Ambrose Oruche, acting director general, Manufacturers Association of Nigeria (MAN), in a phone conversation, said that the impact of the pandemic varies on the subsectors due to the type of services the sectors render, which explains why some made losses while others recorded marginal profits or boom.

“The pandemic boosted sales of essential products which were very necessary during the lockdown, especially the food and healthcare subsectors,” Oruche said.

Vincent Nwani, investment and business consultant, explained that early in the year, one of the top brewers projected an output of 4 million liters in the first quarter of 2020 but was only able to achieve 600,000 liters in volume, which is a direct consequence of the pandemic and the lockdown. He further said that consumers’ lifestyle was impacted especially as social activities were on hold, thereby hurting demand and sales volume. He predicted that the situation would linger on into the year.

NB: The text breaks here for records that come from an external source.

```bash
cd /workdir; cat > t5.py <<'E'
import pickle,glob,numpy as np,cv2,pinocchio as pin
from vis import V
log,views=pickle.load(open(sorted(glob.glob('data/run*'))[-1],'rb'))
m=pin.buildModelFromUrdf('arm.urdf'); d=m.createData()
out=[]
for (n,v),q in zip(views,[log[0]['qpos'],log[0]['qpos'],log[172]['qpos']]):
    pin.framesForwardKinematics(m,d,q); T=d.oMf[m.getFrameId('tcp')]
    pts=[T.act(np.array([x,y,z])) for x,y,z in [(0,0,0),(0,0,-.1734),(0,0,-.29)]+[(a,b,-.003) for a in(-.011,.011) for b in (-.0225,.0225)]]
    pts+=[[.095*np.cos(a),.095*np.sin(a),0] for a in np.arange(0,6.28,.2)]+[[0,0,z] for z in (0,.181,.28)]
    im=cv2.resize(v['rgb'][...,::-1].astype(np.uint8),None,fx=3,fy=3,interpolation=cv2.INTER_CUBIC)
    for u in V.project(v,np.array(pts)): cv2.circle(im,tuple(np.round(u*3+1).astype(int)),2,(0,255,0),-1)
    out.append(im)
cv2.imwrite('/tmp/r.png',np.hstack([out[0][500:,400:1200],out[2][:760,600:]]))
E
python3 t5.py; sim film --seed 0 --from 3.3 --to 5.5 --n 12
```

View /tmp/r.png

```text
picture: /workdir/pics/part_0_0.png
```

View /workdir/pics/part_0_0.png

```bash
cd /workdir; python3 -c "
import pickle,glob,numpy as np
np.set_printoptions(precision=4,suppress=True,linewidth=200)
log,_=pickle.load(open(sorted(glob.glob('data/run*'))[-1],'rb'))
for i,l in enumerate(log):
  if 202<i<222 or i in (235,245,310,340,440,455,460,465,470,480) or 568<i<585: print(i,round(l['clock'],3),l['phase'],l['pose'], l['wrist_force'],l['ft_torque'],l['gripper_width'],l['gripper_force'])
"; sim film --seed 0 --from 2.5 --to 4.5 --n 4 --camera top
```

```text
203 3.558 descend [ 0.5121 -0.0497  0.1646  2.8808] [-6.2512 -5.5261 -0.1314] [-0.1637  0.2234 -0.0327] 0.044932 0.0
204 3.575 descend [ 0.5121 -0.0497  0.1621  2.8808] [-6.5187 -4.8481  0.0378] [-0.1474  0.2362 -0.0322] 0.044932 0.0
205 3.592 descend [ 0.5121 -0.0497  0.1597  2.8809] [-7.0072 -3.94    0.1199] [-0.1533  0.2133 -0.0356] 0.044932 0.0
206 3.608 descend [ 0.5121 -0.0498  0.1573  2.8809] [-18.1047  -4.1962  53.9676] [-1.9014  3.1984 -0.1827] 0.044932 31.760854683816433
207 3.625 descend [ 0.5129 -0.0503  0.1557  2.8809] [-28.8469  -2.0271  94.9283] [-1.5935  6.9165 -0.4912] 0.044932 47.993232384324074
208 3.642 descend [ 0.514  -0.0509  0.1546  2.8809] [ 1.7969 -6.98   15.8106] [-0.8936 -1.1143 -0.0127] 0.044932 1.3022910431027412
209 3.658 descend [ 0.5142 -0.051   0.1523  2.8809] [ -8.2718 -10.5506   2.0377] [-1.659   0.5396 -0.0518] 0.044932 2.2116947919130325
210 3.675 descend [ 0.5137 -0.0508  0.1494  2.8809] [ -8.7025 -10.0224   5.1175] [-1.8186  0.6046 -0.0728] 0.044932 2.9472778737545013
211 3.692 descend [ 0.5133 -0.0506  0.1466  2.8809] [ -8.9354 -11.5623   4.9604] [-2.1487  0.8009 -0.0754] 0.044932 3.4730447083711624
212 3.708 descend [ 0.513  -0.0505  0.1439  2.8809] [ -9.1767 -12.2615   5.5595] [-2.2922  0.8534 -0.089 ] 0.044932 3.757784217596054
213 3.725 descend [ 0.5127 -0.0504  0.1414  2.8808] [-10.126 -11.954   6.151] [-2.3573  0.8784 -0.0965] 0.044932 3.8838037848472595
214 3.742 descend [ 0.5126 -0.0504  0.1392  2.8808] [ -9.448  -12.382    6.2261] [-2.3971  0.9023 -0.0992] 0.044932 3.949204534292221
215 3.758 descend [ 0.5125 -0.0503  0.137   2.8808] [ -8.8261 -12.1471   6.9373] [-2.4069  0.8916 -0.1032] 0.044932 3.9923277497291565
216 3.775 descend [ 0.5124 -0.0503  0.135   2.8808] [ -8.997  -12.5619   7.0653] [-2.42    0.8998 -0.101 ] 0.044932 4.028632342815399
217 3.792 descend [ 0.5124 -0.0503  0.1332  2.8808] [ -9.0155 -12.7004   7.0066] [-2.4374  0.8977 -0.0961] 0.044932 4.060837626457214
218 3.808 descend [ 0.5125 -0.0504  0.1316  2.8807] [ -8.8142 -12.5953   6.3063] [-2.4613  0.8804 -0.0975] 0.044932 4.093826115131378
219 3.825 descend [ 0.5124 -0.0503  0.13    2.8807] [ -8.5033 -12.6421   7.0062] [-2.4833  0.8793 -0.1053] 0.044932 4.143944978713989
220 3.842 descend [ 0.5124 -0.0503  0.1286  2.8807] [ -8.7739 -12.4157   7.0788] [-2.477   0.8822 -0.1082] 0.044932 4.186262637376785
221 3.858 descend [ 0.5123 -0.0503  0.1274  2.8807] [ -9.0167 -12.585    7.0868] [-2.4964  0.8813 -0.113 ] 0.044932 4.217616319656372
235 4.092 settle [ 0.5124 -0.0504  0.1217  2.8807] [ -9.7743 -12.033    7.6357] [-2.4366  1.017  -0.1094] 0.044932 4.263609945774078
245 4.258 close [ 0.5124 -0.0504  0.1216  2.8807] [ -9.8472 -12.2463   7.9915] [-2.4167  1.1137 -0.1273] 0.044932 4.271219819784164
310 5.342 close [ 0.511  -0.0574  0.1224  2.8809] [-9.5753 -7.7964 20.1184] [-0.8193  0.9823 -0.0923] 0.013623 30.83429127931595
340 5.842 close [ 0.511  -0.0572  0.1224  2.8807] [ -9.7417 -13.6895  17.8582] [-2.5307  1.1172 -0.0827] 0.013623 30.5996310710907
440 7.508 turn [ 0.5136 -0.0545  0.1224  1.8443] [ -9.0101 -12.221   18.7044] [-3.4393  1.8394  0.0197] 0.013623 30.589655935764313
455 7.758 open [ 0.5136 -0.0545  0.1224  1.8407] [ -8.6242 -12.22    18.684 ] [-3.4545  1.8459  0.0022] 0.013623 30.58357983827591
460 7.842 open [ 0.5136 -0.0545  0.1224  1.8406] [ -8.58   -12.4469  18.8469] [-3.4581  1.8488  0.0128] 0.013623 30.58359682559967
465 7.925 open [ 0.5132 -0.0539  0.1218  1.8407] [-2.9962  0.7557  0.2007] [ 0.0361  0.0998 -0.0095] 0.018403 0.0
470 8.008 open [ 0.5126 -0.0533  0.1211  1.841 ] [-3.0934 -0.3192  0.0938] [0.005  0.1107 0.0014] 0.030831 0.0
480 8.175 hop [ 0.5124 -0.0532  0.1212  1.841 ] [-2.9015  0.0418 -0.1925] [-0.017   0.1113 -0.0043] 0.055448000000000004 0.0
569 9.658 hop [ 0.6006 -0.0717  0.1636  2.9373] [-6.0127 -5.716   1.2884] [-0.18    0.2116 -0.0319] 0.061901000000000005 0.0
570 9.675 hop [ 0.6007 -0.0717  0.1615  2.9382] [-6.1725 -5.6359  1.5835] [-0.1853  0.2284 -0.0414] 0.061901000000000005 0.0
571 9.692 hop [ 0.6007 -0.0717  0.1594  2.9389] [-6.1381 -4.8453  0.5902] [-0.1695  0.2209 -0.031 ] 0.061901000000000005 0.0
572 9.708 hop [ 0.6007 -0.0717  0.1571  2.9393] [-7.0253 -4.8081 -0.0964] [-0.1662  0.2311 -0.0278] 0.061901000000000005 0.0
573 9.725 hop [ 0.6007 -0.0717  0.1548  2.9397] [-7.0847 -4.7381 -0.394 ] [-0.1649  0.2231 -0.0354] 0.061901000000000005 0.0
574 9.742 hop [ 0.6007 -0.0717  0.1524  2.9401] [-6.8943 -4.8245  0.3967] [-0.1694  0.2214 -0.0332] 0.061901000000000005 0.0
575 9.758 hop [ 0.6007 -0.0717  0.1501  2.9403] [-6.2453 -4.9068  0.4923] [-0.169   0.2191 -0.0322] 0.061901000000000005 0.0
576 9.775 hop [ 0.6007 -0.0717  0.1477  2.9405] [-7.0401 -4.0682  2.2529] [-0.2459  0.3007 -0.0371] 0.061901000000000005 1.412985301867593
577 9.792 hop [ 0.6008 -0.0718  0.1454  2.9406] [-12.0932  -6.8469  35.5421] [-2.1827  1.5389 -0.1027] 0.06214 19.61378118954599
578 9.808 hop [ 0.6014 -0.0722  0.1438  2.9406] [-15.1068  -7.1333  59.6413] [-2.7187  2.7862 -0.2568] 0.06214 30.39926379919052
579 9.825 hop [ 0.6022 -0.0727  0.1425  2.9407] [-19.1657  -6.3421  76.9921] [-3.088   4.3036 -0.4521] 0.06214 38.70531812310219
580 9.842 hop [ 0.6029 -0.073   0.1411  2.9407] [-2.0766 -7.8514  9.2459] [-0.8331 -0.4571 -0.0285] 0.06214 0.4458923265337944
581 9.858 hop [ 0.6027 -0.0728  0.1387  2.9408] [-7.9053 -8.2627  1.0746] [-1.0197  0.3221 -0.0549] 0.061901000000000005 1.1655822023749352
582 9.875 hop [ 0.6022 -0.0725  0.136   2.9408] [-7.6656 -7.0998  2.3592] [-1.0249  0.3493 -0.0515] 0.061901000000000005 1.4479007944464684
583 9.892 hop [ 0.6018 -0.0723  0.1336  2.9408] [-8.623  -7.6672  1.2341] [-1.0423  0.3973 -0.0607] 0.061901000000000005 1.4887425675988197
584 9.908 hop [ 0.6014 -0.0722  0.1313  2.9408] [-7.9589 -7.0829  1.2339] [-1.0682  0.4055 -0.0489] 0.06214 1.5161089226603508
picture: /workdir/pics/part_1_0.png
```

“Despite easing the lockdown and the gradual resumption of activities, people’s lifestyle and habit have changed. You find out that many people are trying to keep fit and healthy and as a result stay away from alcohol. Consequentially, demand for their product will not be as much as expected as people try to stay safe,” Nwani said.

On his part, Akinloye Ayorinde, consumer goods analyst at CSL research, said the poor financials were driven by the decline in demand caused by the closure of clubs as well as the restriction on social gatherings. He said despite the excitement of the reopening of bars and clubs, brewers may still face problems as people may not be comfortable sitting in bars or be inclined to resume social activities during a pandemic.

“Going forward, sales in Q3 and Q4 may not be as bad as Q2 but will not be as good as the previous year,” Ayorinde projected.